ST elevations in acute pericarditis

  • ST elevations in acute pericarditis are generalized, which implies that they occur in most ECG leads (both limb leads and chest leads). Indeed, whenever a patient presents with chest pain and generalized ST elevations, one must always suspect acute pericarditis.
  • Lead V1 is typically spared from ST elevation (i.e lead V1 does usually not show any ST elevation).
  • The ST segment is typically concave (read about ST segment elevations). There may be a notch in the J-point (which can be seen in leads V4 and V5 in Figure 2).
  • The magnitude of the ST elevation is typically <4 mm high.
  • There are no reciprocal ST depressions.
  • ST elevations and T-wave inversions do not occur simultaneously.
  • ECG changes in pericarditis are rather static and changes slowly over the course of several days to weeks.

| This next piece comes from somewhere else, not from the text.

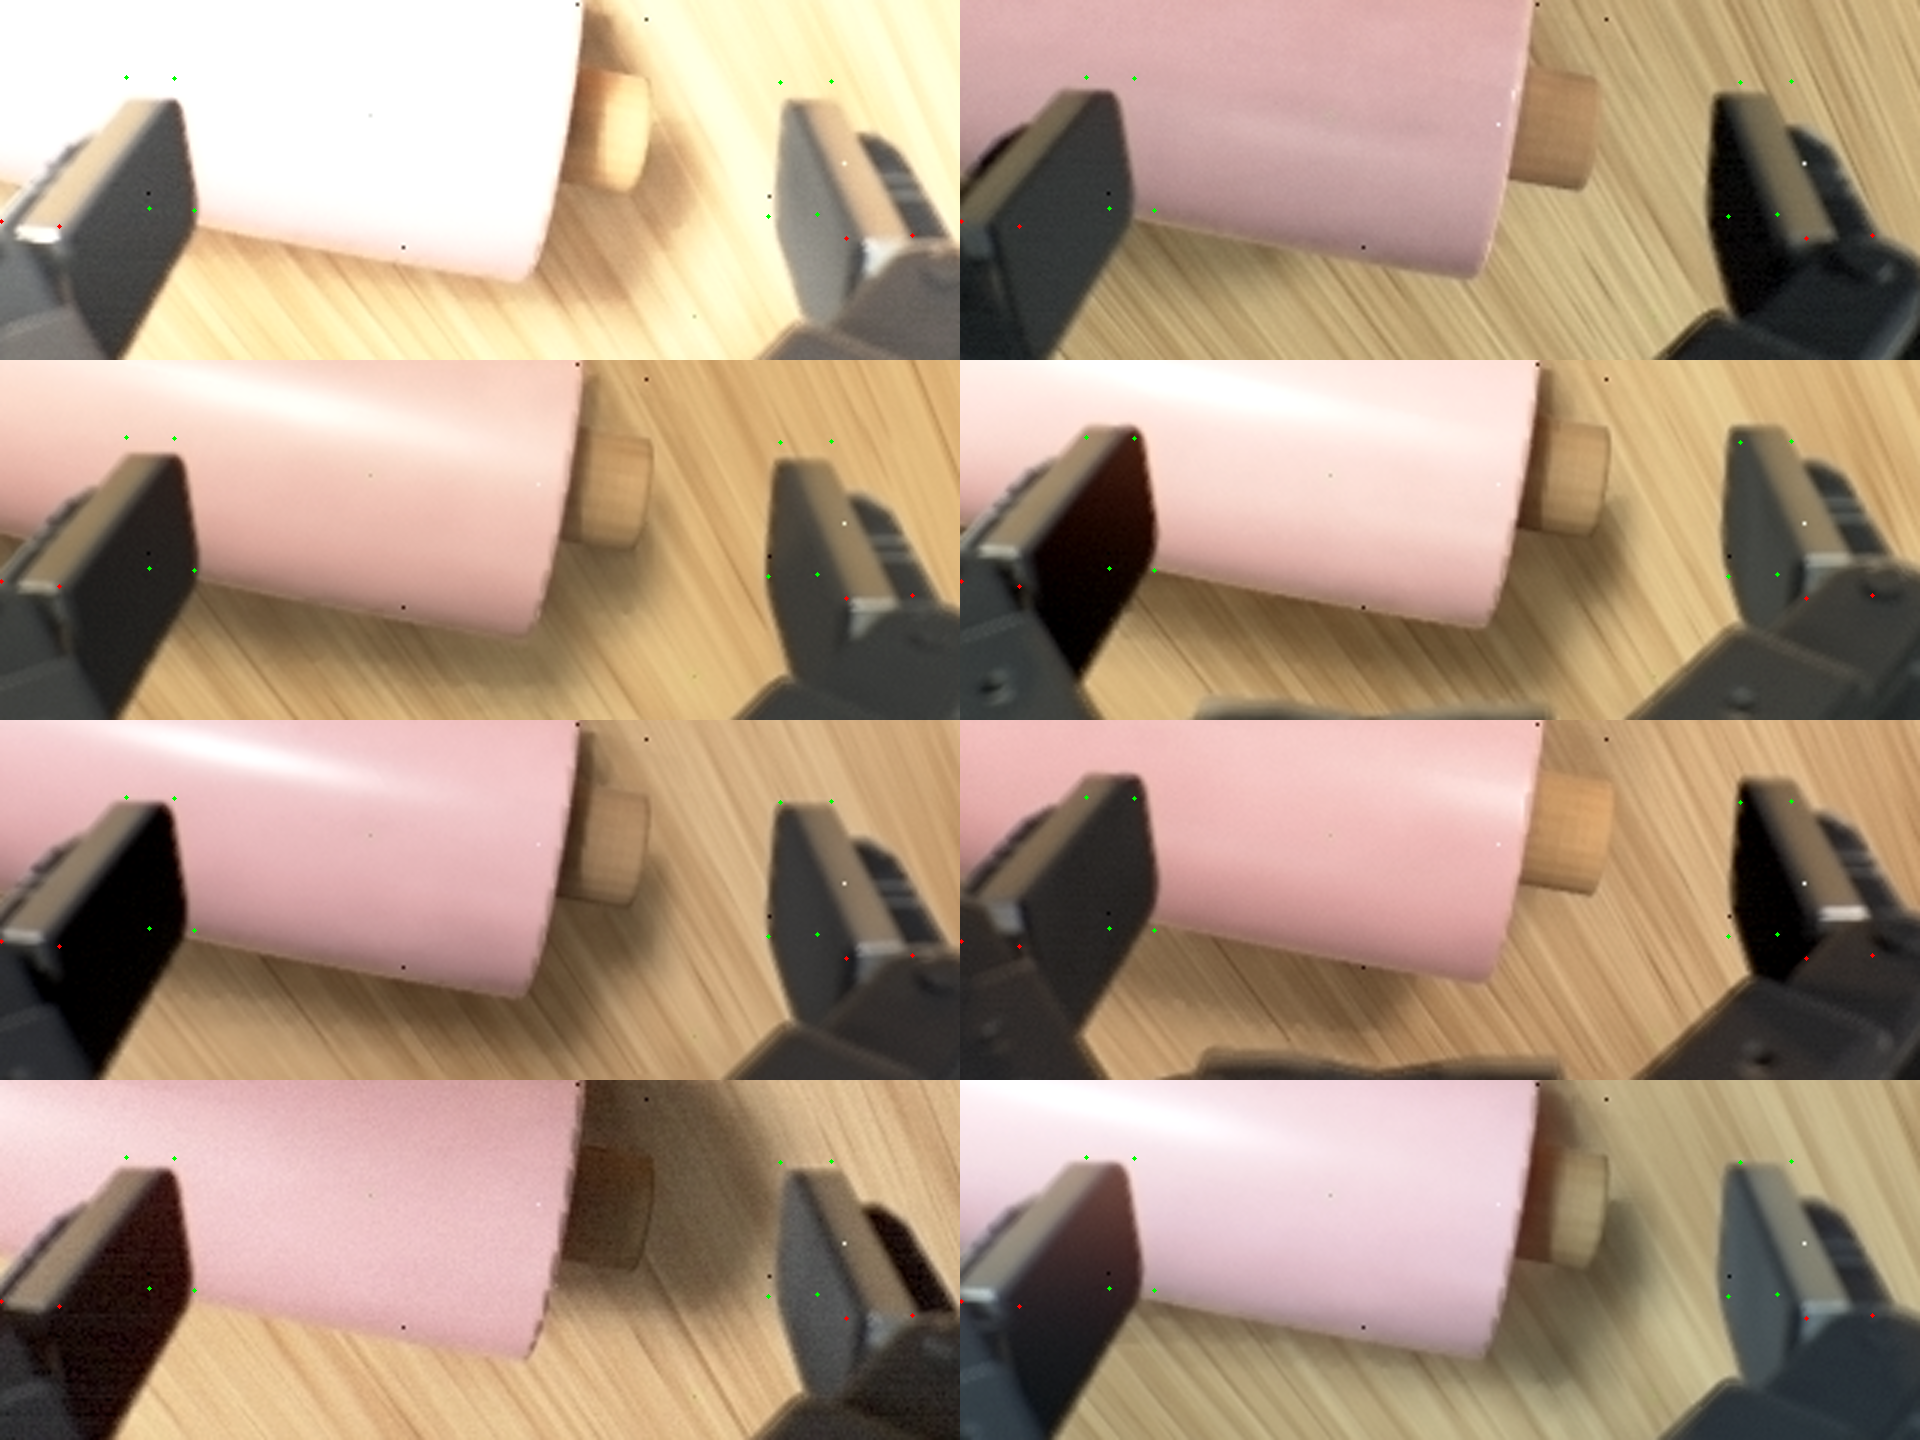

Characteristics of ST elevations in STEMI

  • ST elevation myocardial infarction (STEMI) causes localized ST elevations, meaning that there are ST elevations in a few leads which are anatomically neighbouring (so called contiguous leads). For example, inferior STEMI causes ST elevations in leads II, III and aVF.
  • The ST segment is typically straight or convex (read about ST segment elevations).
  • Reciprocal ST segment depressions are very typical of STEMI.
  • ST elevations and T-wave inversions may occur simultaneously in STEMI.
  • The magnitude of the ST elevation may be considerably higher than 4 mm.
  • ECG changes are dynamic in STEMI. For example development of pathological Q-waves, changes in the magnitude of the ST elevation, T-wave inversion etc, may change within minutes to hours.

Note, however, that in some (rare) cases of acute myocarditis, ST elevations may be localized. This results in a situation in which it is very difficult to rule out STEMI on basis of the ECG.

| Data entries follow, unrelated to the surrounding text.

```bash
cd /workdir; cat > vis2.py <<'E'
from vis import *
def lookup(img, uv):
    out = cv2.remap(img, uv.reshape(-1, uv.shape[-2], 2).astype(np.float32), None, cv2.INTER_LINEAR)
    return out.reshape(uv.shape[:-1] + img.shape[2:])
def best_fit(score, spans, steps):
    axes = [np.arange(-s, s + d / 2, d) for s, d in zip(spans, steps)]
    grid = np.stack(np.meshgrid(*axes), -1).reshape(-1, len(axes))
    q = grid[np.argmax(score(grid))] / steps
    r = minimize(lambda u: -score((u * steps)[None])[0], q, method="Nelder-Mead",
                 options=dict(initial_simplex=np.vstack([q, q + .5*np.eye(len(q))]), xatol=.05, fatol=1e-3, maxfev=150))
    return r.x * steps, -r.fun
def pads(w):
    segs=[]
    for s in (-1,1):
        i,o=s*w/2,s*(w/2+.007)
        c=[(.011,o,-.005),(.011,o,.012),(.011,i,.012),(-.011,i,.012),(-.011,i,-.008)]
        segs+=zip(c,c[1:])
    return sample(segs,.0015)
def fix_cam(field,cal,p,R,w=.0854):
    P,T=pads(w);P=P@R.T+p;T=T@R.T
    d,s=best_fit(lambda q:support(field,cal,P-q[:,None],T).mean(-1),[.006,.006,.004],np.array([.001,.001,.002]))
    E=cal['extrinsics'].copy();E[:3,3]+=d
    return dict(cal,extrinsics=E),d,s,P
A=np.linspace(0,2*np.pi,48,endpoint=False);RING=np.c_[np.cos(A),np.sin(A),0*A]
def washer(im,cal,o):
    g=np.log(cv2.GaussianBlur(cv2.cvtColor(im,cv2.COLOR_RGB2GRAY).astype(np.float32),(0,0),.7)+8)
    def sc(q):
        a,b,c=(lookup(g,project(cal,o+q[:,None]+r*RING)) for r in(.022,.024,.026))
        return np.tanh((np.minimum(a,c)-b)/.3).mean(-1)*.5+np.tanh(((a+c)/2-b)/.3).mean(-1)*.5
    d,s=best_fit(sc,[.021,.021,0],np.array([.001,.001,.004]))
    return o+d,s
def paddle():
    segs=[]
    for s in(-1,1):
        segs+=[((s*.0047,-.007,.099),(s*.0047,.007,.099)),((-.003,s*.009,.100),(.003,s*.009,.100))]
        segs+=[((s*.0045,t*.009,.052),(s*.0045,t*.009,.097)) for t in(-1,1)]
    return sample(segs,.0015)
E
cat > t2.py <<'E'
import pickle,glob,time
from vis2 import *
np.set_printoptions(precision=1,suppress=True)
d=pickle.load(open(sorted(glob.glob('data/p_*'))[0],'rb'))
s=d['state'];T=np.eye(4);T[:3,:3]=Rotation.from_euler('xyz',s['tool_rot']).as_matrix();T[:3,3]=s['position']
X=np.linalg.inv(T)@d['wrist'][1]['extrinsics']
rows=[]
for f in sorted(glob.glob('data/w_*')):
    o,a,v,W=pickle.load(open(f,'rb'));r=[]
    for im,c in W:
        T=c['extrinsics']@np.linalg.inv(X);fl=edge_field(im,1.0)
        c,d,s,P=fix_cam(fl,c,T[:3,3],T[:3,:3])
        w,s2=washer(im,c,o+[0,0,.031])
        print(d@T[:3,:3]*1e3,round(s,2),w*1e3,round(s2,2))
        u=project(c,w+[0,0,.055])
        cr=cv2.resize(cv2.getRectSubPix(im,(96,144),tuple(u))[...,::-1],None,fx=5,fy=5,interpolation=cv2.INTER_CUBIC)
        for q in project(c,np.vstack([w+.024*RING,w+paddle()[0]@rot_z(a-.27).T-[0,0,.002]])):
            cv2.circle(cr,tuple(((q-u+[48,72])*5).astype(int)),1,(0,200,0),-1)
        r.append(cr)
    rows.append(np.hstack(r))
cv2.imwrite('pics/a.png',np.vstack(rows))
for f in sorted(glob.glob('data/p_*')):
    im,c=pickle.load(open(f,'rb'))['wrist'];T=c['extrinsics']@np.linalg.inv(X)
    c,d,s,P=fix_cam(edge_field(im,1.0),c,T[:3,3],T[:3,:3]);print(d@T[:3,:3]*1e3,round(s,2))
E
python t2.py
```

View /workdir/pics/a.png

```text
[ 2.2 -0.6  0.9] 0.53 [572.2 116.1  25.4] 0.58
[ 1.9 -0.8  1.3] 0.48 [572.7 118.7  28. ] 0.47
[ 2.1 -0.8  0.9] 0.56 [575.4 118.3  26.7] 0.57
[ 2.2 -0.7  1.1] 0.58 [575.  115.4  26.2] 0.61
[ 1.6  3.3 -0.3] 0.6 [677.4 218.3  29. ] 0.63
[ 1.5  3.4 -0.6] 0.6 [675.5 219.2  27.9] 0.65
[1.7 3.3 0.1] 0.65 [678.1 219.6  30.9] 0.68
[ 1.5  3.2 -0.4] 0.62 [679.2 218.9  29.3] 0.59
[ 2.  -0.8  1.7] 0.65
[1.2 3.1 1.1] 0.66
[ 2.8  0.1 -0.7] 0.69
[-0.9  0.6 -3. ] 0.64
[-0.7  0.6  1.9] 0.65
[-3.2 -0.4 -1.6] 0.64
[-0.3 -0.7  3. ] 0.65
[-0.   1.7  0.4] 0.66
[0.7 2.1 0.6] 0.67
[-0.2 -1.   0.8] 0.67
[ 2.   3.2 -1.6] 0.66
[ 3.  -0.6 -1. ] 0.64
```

T-wave inversions (negative T-waves)

ST elevations are normalized slowly in pericarditis. It may take weeks for the ST elevations to resolve. Thereafter, T-wave inversion typically ensues. The T-wave inversion may be discrete and lasts for one month. As mentioned above, ST elevations and T-wave inversions do not occur simultaneously in pericarditis. More: Inverted (negative) T-waves.

The PR segment elevation and depression

The PR segment is not affected in STEMI, whereas acute pericarditis often causes PR segment depression. Such depressions occur in most leads, except from lead V1, which often shows PR segment elevation.

Troponin leakage in acute pericarditis

Elevated troponins are common in acute pericarditis. M. Imazio et al (Cardiac troponin I in acute pericarditis; JACC 2003) showed that one third of patients had troponin elevations; in total, 8% had significantly elevated troponin levels. However, there was no association between troponin level and survival.

Below follows an ECG example of a patient with acute pericarditis. Note that the ECG changes are rather subtle.

Figure 3. Chest leads of patient with acute pericarditis. Note the ST segment elevations, concave ST segments.
Figure 3. Chest leads of patient with acute pericarditis. Note the ST segment elevations, concave ST segments.
Figure 4. Limb leads of patient with acute pericarditis. Note the very discrete, but generalized, ST segment elevations, concave ST segments.
Figure 4. Limb leads of patient with acute pericarditis. Note the very discrete, but generalized, ST segment elevations, concave ST segments.